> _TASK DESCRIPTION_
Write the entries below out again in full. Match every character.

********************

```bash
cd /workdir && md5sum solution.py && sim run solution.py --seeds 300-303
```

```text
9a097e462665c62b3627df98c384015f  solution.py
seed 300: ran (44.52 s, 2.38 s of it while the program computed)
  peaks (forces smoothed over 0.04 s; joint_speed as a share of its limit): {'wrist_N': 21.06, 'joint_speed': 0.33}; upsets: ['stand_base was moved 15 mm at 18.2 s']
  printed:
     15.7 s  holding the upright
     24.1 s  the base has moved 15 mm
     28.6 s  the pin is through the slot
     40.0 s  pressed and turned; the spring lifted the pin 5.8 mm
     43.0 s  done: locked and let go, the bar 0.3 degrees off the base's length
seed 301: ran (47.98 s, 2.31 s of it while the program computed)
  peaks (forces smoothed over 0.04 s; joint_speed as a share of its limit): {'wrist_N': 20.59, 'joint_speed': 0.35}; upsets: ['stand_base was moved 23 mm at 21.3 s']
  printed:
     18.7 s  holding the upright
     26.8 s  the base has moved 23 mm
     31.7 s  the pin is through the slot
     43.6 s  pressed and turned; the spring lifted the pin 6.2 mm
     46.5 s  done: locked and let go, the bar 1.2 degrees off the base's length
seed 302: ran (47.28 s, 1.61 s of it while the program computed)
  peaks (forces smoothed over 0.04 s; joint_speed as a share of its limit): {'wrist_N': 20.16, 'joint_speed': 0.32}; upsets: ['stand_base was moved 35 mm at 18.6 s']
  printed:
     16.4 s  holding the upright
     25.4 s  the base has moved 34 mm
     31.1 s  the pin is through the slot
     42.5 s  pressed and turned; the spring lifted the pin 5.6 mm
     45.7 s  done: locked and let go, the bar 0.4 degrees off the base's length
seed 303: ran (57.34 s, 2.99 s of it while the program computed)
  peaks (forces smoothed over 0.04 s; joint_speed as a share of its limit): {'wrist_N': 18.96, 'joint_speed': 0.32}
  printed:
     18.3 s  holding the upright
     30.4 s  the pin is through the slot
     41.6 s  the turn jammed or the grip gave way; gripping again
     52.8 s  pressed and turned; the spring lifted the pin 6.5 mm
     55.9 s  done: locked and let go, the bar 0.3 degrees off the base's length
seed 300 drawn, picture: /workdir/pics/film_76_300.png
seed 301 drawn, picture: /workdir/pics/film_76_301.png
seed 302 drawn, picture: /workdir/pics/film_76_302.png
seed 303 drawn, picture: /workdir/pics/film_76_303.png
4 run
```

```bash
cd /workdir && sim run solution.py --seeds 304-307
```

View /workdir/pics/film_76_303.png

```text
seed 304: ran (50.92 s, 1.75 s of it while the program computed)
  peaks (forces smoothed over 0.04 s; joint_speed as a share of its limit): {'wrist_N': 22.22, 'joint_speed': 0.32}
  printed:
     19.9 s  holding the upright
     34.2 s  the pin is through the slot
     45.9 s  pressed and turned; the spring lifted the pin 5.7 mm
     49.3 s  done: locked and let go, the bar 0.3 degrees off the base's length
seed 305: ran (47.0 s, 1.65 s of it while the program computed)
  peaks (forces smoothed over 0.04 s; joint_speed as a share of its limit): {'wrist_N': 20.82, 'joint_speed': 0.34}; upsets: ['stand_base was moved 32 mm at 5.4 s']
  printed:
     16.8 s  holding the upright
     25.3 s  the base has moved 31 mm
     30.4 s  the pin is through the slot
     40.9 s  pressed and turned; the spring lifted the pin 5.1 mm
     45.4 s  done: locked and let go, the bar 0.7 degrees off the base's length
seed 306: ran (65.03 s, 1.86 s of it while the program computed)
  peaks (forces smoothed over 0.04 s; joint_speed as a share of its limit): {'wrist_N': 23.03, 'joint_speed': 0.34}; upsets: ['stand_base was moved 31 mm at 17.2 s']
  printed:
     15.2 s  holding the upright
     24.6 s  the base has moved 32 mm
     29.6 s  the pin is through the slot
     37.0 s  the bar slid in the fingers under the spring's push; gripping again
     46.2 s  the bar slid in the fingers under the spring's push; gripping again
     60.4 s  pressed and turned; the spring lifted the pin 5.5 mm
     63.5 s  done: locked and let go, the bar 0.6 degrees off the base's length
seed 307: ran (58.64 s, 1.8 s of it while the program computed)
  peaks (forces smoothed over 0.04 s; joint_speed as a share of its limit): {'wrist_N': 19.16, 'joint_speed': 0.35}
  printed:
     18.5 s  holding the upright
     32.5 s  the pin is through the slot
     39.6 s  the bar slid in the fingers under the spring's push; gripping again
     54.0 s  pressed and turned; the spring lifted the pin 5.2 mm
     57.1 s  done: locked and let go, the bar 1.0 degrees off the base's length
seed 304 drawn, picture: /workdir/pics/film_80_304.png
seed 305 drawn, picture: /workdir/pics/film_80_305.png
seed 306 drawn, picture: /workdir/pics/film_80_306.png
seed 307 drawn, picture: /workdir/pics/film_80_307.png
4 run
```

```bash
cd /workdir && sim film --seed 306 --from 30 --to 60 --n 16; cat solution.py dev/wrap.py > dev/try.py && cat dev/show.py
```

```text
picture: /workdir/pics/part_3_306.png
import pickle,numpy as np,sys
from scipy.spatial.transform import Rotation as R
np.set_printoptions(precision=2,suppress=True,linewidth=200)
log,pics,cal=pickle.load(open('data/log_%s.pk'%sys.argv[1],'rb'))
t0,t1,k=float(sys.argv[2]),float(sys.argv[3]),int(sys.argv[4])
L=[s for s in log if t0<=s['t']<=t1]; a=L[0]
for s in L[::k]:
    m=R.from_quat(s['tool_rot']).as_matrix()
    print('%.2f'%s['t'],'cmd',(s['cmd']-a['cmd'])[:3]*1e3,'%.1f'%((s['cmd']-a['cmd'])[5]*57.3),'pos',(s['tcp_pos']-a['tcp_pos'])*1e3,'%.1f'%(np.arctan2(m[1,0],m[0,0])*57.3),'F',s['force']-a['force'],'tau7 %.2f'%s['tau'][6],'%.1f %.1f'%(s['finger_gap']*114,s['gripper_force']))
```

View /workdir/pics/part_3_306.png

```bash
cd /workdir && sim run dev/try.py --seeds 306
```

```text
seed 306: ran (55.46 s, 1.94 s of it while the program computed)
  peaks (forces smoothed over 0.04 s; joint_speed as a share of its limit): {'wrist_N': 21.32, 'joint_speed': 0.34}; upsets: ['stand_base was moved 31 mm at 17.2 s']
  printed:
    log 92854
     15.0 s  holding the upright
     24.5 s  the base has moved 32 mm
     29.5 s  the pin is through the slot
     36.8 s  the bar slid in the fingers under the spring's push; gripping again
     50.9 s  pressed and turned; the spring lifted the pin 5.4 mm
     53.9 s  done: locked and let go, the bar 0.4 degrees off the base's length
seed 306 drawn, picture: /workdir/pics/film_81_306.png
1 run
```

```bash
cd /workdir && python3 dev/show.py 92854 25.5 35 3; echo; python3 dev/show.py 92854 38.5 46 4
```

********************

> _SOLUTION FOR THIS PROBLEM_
```bash
cd /workdir && md5sum solution.py && sim run solution.py --seeds 300-303
```

```text
9a097e462665c62b3627df98c384015f  solution.py
seed 300: ran (44.52 s, 2.38 s of it while the program computed)
  peaks (forces smoothed over 0.04 s; joint_speed as a share of its limit): {'wrist_N': 21.06, 'joint_speed': 0.33}; upsets: ['stand_base was moved 15 mm at 18.2 s']
  printed:
     15.7 s  holding the upright
     24.1 s  the base has moved 15 mm
     28.6 s  the pin is through the slot
     40.0 s  pressed and turned; the spring lifted the pin 5.8 mm
     43.0 s  done: locked and let go, the bar 0.3 degrees off the base's length
seed 301: ran (47.98 s, 2.31 s of it while the program computed)
  peaks (forces smoothed over 0.04 s; joint_speed as a share of its limit): {'wrist_N': 20.59, 'joint_speed': 0.35}; upsets: ['stand_base was moved 23 mm at 21.3 s']
  printed:
     18.7 s  holding the upright
     26.8 s  the base has moved 23 mm
     31.7 s  the pin is through the slot
     43.6 s  pressed and turned; the spring lifted the pin 6.2 mm
     46.5 s  done: locked and let go, the bar 1.2 degrees off the base's length
seed 302: ran (47.28 s, 1.61 s of it while the program computed)
  peaks (forces smoothed over 0.04 s; joint_speed as a share of its limit): {'wrist_N': 20.16, 'joint_speed': 0.32}; upsets: ['stand_base was moved 35 mm at 18.6 s']
  printed:
     16.4 s  holding the upright
     25.4 s  the base has moved 34 mm
     31.1 s  the pin is through the slot
     42.5 s  pressed and turned; the spring lifted the pin 5.6 mm
     45.7 s  done: locked and let go, the bar 0.4 degrees off the base's length
seed 303: ran (57.34 s, 2.99 s of it while the program computed)
  peaks (forces smoothed over 0.04 s; joint_speed as a share of its limit): {'wrist_N': 18.96, 'joint_speed': 0.32}
  printed:
     18.3 s  holding the upright
     30.4 s  the pin is through the slot
     41.6 s  the turn jammed or the grip gave way; gripping again
     52.8 s  pressed and turned; the spring lifted the pin 6.5 mm
     55.9 s  done: locked and let go, the bar 0.3 degrees off the base's length
seed 300 drawn, picture: /workdir/pics/film_76_300.png
seed 301 drawn, picture: /workdir/pics/film_76_301.png
seed 302 drawn, picture: /workdir/pics/film_76_302.png
seed 303 drawn, picture: /workdir/pics/film_76_303.png
4 run
```

```bash
cd /workdir && sim run solution.py --seeds 304-307
```

View /workdir/pics/film_76_303.png

```text
seed 304: ran (50.92 s, 1.75 s of it while the program computed)
  peaks (forces smoothed over 0.04 s; joint_speed as a share of its limit): {'wrist_N': 22.22, 'joint_speed': 0.32}
  printed:
     19.9 s  holding the upright
     34.2 s  the pin is through the slot
     45.9 s  pressed and turned; the spring lifted the pin 5.7 mm
     49.3 s  done: locked and let go, the bar 0.3 degrees off the base's length
seed 305: ran (47.0 s, 1.65 s of it while the program computed)
  peaks (forces smoothed over 0.04 s; joint_speed as a share of its limit): {'wrist_N': 20.82, 'joint_speed': 0.34}; upsets: ['stand_base was moved 32 mm at 5.4 s']
  printed:
     16.8 s  holding the upright
     25.3 s  the base has moved 31 mm
     30.4 s  the pin is through the slot
     40.9 s  pressed and turned; the spring lifted the pin 5.1 mm
     45.4 s  done: locked and let go, the bar 0.7 degrees off the base's length
seed 306: ran (65.03 s, 1.86 s of it while the program computed)
  peaks (forces smoothed over 0.04 s; joint_speed as a share of its limit): {'wrist_N': 23.03, 'joint_speed': 0.34}; upsets: ['stand_base was moved 31 mm at 17.2 s']
  printed:
     15.2 s  holding the upright
     24.6 s  the base has moved 32 mm
     29.6 s  the pin is through the slot
     37.0 s  the bar slid in the fingers under the spring's push; gripping again
     46.2 s  the bar slid in the fingers under the spring's push; gripping again
     60.4 s  pressed and turned; the spring lifted the pin 5.5 mm
     63.5 s  done: locked and let go, the bar 0.6 degrees off the base's length
seed 307: ran (58.64 s, 1.8 s of it while the program computed)
  peaks (forces smoothed over 0.04 s; joint_speed as a share of its limit): {'wrist_N': 19.16, 'joint_speed': 0.35}
  printed:
     18.5 s  holding the upright
     32.5 s  the pin is through the slot
     39.6 s  the bar slid in the fingers under the spring's push; gripping again
     54.0 s  pressed and turned; the spring lifted the pin 5.2 mm
     57.1 s  done: locked and let go, the bar 1.0 degrees off the base's length
seed 304 drawn, picture: /workdir/pics/film_80_304.png
seed 305 drawn, picture: /workdir/pics/film_80_305.png
seed 306 drawn, picture: /workdir/pics/film_80_306.png
seed 307 drawn, picture: /workdir/pics/film_80_307.png
4 run
```

```bash
cd /workdir && sim film --seed 306 --from 30 --to 60 --n 16; cat solution.py dev/wrap.py > dev/try.py && cat dev/show.py
```

```text
picture: /workdir/pics/part_3_306.png
import pickle,numpy as np,sys
from scipy.spatial.transform import Rotation as R
np.set_printoptions(precision=2,suppress=True,linewidth=200)
log,pics,cal=pickle.load(open('data/log_%s.pk'%sys.argv[1],'rb'))
t0,t1,k=float(sys.argv[2]),float(sys.argv[3]),int(sys.argv[4])
L=[s for s in log if t0<=s['t']<=t1]; a=L[0]
for s in L[::k]:
    m=R.from_quat(s['tool_rot']).as_matrix()
    print('%.2f'%s['t'],'cmd',(s['cmd']-a['cmd'])[:3]*1e3,'%.1f'%((s['cmd']-a['cmd'])[5]*57.3),'pos',(s['tcp_pos']-a['tcp_pos'])*1e3,'%.1f'%(np.arctan2(m[1,0],m[0,0])*57.3),'F',s['force']-a['force'],'tau7 %.2f'%s['tau'][6],'%.1f %.1f'%(s['finger_gap']*114,s['gripper_force']))
```

View /workdir/pics/part_3_306.png

```bash
cd /workdir && sim run dev/try.py --seeds 306
```

```text
seed 306: ran (55.46 s, 1.94 s of it while the program computed)
  peaks (forces smoothed over 0.04 s; joint_speed as a share of its limit): {'wrist_N': 21.32, 'joint_speed': 0.34}; upsets: ['stand_base was moved 31 mm at 17.2 s']
  printed:
    log 92854
     15.0 s  holding the upright
     24.5 s  the base has moved 32 mm
     29.5 s  the pin is through the slot
     36.8 s  the bar slid in the fingers under the spring's push; gripping again
     50.9 s  pressed and turned; the spring lifted the pin 5.4 mm
     53.9 s  done: locked and let go, the bar 0.4 degrees off the base's length
seed 306 drawn, picture: /workdir/pics/film_81_306.png
1 run
```

```bash
cd /workdir && python3 dev/show.py 92854 25.5 35 3; echo; python3 dev/show.py 92854 38.5 46 4
```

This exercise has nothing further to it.